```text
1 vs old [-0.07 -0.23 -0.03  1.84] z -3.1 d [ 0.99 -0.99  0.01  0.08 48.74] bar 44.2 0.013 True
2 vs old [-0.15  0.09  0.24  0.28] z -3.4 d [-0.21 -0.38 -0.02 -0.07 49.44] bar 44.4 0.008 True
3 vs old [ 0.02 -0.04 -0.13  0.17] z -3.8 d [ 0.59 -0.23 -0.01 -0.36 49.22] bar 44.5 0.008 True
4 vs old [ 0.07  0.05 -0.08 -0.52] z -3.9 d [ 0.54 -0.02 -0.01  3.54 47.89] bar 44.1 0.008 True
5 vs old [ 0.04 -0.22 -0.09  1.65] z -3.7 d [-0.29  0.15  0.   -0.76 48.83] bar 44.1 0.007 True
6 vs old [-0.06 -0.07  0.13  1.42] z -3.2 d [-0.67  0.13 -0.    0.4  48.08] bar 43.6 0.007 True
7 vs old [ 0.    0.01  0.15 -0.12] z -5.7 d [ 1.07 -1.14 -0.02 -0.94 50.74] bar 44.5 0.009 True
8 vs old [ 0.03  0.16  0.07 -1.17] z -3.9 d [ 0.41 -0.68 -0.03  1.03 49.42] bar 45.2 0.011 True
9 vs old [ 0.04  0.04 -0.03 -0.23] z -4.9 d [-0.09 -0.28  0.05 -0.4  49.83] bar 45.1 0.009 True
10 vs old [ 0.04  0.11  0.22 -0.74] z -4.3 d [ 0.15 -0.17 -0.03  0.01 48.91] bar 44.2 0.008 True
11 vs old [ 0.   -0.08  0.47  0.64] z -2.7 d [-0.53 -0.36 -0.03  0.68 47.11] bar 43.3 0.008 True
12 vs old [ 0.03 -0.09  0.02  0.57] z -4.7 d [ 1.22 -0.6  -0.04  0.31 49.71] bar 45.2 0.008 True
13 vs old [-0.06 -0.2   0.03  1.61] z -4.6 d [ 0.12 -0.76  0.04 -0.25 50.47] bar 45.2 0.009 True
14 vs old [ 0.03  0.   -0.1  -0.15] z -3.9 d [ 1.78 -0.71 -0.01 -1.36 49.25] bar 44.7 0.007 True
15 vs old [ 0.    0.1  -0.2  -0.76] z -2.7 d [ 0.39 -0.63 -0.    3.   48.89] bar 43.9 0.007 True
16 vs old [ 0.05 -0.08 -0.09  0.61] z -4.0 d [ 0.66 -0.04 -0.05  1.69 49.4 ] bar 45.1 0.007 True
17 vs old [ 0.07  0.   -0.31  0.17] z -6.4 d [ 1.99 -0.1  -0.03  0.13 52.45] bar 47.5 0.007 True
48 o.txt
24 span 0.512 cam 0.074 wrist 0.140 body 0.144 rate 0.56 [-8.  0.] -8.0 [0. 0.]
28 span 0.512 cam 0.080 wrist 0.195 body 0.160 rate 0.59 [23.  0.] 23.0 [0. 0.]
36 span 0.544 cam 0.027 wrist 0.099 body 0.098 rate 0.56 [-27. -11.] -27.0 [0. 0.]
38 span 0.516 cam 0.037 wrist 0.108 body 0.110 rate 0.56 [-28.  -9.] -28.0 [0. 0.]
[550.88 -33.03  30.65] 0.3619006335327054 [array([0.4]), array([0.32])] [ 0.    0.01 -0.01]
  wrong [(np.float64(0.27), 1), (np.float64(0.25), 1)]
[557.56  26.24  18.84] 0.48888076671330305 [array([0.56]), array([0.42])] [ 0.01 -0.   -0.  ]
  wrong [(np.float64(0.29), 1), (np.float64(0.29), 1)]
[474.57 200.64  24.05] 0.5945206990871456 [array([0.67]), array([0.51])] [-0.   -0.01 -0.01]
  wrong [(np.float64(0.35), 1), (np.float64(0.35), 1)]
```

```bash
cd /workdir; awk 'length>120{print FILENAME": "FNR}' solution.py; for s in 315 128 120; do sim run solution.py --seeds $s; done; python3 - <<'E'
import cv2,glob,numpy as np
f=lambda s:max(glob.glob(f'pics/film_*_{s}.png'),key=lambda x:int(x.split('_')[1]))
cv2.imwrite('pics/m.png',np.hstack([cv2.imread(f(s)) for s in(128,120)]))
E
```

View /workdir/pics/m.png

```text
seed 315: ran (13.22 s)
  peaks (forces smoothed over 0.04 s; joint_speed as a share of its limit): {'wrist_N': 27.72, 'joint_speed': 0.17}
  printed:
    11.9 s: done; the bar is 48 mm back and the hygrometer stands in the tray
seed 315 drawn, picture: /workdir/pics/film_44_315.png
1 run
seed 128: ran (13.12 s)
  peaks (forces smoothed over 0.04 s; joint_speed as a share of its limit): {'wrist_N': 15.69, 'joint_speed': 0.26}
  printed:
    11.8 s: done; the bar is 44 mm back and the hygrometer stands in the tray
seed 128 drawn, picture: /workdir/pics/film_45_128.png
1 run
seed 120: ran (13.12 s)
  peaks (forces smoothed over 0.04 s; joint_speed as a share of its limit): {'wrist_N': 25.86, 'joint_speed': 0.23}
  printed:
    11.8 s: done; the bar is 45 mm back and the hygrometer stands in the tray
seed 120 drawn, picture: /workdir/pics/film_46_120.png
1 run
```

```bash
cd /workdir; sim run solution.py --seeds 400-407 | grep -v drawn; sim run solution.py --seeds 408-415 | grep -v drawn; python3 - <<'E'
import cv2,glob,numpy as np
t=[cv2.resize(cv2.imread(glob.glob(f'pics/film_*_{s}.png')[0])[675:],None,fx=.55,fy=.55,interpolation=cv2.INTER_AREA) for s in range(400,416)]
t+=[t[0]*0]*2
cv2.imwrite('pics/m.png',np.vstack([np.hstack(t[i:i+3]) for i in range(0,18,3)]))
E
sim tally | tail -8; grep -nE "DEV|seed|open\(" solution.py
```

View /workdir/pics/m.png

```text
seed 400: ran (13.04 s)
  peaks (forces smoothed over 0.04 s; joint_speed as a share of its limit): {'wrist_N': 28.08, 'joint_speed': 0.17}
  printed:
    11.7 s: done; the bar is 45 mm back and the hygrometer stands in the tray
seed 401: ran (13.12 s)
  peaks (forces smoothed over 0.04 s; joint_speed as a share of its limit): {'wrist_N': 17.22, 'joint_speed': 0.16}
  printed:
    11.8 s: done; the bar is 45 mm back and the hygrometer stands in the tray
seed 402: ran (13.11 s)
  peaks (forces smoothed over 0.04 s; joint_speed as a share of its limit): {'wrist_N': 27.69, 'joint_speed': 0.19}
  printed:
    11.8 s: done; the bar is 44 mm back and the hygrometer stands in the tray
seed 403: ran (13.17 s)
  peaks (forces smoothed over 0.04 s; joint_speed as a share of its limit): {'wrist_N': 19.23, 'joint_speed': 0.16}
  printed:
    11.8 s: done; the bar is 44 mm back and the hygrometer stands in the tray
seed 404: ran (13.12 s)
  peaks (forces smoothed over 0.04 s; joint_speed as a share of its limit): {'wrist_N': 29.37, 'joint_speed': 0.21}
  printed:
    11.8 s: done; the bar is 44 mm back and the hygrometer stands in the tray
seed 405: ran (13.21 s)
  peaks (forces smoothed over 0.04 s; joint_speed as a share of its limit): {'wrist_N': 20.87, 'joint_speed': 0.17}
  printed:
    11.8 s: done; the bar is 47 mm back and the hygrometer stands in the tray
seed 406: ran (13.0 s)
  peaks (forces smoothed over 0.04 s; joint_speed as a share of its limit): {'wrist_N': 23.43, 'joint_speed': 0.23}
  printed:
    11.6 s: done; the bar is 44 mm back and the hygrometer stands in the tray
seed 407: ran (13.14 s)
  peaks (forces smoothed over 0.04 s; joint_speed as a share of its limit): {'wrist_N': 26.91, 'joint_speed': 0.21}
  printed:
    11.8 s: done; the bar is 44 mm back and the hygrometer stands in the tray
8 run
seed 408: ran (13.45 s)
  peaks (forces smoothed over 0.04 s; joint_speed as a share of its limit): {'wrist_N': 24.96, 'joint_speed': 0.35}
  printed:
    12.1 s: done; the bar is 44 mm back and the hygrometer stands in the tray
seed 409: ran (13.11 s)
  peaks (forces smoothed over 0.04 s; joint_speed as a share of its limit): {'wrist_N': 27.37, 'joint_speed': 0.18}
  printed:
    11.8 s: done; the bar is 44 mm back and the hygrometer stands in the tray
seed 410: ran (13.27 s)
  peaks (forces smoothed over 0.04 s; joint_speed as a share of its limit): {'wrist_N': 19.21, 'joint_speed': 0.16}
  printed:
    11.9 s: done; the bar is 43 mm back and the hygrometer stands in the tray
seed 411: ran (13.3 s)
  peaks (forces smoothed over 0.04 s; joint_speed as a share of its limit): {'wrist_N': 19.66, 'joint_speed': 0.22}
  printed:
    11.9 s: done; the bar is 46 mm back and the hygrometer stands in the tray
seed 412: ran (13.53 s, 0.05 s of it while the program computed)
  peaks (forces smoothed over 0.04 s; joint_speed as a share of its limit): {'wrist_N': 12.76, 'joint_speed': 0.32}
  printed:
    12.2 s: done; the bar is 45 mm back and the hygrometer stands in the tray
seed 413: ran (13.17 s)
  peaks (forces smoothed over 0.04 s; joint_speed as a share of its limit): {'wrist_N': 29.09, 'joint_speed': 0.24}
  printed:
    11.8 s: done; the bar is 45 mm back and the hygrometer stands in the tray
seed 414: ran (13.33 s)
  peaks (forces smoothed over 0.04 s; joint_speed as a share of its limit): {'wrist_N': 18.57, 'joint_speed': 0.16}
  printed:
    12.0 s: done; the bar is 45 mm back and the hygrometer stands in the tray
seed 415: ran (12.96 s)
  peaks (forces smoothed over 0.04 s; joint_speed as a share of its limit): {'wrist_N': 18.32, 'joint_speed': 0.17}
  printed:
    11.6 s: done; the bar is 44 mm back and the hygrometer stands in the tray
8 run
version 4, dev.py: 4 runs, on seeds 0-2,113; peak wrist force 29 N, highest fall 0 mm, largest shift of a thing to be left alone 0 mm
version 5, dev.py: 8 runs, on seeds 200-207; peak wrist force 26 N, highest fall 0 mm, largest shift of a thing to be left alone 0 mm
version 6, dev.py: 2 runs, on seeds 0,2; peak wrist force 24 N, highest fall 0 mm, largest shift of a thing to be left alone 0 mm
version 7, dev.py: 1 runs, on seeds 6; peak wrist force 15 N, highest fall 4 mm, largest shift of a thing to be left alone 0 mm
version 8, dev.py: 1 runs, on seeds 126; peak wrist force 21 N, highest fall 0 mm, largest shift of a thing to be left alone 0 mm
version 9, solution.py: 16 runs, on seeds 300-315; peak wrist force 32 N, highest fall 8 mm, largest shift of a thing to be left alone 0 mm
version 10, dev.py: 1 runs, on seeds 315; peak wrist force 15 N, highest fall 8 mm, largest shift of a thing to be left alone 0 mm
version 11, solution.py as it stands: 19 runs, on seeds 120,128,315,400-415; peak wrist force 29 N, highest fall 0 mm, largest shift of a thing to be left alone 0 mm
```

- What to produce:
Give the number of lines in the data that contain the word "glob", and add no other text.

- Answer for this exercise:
4